If we know this creator God why do we worry? This is a God who takes time to care for the small things underfoot and yet creates craters and the burning ball that is our sun. Each complex and unique. If we stand before this God in praise can some of our worry melt away as awe takes its place?
God sees the beauty in each of us, our needs and concerns. When our lives feel small in this large world know that our creator God holds us close and for this we praise.

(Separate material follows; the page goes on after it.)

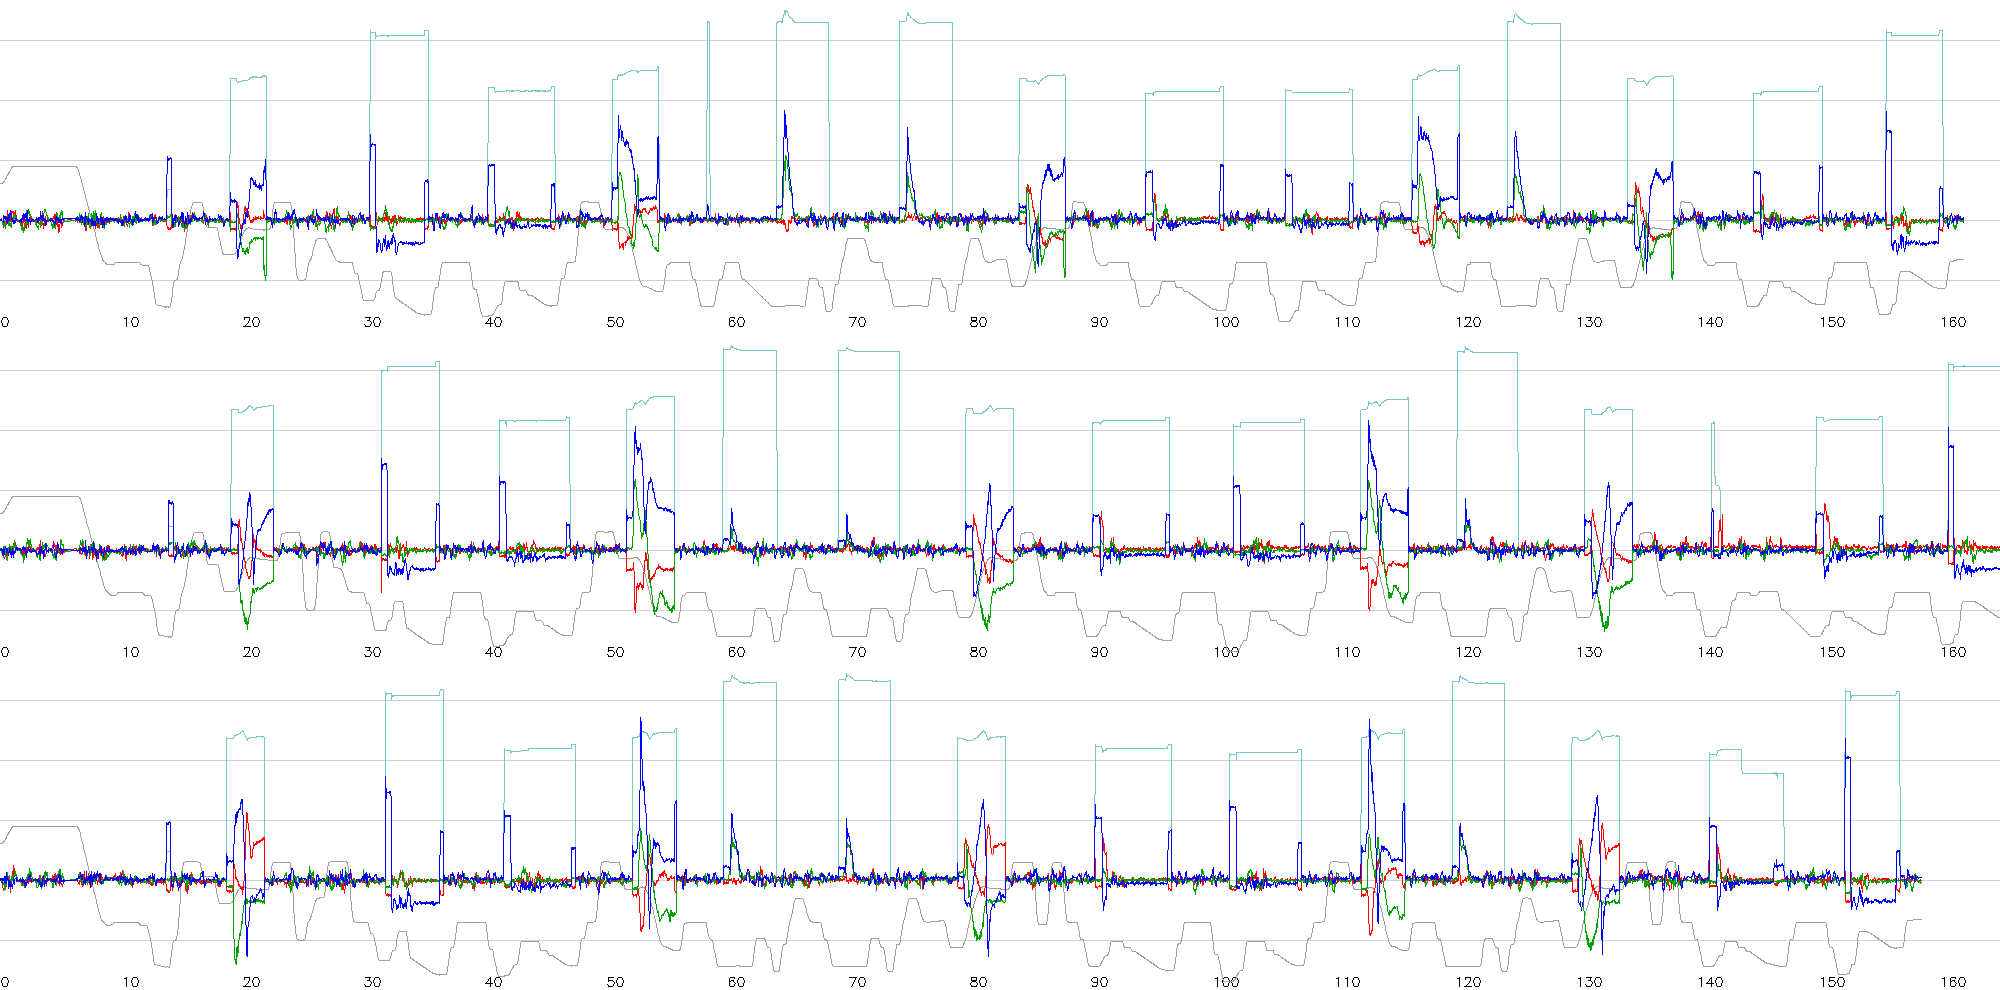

We lament the earth’s beauty cut short


            We cannot speak of the glorious wonder of the earth without seeing its destruction and hearing the earth cry out in pain. We seem ready to pollute rather than preserve, to abuse the atmosphere rather than believe the air is indeed the breath of God for us. We see the sorrow of land raped, plundered, and cry for the extinction of animals as our biodiversity shrinks. I remember standing on a mountain top and looking down over a valley where bush fires had gone through a year before. The trees had burnt but still stood like a tree graveyard, ashen white, lifeless reminders of the flames.

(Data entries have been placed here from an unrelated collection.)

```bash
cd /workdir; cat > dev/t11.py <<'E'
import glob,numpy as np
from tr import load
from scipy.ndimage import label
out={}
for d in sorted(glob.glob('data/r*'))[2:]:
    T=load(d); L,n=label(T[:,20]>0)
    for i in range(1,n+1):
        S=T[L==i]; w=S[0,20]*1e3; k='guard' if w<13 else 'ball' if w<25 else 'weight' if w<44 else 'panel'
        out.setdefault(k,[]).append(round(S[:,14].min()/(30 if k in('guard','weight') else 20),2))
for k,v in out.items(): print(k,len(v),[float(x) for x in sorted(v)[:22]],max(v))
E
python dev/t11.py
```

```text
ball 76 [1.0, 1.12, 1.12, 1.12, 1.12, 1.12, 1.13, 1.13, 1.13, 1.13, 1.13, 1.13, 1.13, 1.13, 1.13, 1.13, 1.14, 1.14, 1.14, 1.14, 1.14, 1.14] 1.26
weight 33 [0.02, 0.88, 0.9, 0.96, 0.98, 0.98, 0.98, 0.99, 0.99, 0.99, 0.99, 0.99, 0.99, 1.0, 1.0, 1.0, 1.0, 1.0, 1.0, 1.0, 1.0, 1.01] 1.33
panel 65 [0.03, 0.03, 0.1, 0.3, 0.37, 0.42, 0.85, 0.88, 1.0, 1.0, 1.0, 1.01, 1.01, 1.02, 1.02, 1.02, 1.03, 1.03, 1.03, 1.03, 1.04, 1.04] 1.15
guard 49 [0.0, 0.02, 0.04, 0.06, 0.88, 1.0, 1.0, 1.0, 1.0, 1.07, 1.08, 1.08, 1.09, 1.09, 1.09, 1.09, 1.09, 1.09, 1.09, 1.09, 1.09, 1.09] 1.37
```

            Yet this Colossians text is another hymn. We are held together in Christ, created through him. In him the fullness of God was pleased to dwell. Through Jesus reconciling and making peace. Everything lives in Christ. Jesus is the starting line, the finish and the glue that is holding it all together. He is the brains of this show. If Jesus knows and is known by creation this intimately, how Jesus must ache and morn with our planet.
            Have we become alienated from the earth, viewing this planet as disposable? Have we turned our greed into global warming and loved progress more then the planet that sustains us? In so doing have we cut ourselves off from the creator and Christ the reconciler?
            Christ brings heaven and earth together – making cosmic harmony. Have we created dissonant, distracting and destructive chords? No, not completely because Jesus is doing this reconciling work in and through us.
Ralph P. Martin writes that Christ is the image of the invisible – “He is not a copy or likeness of God but the ‘projection’ of God on the canvas of our humanity and the embodiment of the divine in the world.” (Interpretation, Ephesians, Colossians, and Philemon, p. 108)  Jesus “is the agent in bringing the universe into harmony with the divine purpose, expressed as reconciliation.” (p. 109). God did not create and then abandon us, even though humanity has done its best to push God away. God continues to show up offering us relationship and reconciliation, hope and new work of restoration together as God’s people in the church.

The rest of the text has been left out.